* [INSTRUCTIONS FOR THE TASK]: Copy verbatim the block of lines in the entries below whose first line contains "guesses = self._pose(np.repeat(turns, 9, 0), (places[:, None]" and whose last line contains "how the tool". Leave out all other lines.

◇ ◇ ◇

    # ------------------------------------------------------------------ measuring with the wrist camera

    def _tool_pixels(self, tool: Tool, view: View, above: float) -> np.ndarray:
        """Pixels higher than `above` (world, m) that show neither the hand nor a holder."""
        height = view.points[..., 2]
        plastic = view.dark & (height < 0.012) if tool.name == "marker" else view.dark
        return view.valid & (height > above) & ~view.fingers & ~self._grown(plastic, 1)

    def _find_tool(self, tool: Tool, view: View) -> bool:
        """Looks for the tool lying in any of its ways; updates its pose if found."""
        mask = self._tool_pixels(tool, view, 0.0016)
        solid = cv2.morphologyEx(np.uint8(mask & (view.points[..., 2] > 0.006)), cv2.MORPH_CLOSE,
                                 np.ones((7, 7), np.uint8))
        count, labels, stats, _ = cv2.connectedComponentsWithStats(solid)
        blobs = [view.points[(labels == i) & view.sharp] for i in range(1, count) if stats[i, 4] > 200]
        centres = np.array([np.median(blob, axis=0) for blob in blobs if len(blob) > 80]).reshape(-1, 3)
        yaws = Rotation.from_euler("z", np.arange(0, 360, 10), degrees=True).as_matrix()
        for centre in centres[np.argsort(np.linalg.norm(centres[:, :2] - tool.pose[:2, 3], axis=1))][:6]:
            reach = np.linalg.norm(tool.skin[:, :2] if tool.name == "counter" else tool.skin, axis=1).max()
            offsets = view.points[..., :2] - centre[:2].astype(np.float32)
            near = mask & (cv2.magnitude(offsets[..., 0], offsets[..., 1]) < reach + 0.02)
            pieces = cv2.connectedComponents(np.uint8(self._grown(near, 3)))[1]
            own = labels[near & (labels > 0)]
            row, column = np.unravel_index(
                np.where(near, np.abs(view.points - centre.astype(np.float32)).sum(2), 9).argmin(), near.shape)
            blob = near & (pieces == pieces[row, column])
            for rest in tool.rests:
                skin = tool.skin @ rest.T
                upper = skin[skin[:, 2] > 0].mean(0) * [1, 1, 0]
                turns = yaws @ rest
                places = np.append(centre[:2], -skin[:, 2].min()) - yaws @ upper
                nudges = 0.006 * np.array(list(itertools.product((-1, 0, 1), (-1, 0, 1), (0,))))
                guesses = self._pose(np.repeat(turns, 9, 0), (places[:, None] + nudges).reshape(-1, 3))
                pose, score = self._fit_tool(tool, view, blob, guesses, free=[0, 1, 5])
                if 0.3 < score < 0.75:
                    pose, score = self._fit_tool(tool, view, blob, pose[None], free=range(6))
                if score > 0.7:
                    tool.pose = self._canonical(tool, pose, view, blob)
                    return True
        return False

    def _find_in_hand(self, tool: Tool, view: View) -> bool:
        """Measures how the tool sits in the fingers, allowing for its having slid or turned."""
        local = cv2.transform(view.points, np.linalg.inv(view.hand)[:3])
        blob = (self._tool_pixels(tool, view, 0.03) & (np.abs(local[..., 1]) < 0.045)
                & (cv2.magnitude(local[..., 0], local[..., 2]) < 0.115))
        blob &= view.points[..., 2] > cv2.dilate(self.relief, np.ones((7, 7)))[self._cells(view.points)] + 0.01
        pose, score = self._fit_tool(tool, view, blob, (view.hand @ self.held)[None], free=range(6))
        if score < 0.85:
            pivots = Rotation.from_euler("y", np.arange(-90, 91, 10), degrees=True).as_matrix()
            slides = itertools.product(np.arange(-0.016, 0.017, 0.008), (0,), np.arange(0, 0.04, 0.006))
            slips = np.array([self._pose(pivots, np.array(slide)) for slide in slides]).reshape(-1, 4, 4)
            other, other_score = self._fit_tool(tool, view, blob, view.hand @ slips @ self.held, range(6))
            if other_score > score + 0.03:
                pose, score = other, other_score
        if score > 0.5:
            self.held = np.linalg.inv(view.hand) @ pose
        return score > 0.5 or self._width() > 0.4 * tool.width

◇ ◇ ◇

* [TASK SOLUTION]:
                guesses = self._pose(np.repeat(turns, 9, 0), (places[:, None] + nudges).reshape(-1, 3))
                pose, score = self._fit_tool(tool, view, blob, guesses, free=[0, 1, 5])
                if 0.3 < score < 0.75:
                    pose, score = self._fit_tool(tool, view, blob, pose[None], free=range(6))
                if score > 0.7:
                    tool.pose = self._canonical(tool, pose, view, blob)
                    return True
        return False

    def _find_in_hand(self, tool: Tool, view: View) -> bool:
        """Measures how the tool sits in the fingers, allowing for its having slid or turned."""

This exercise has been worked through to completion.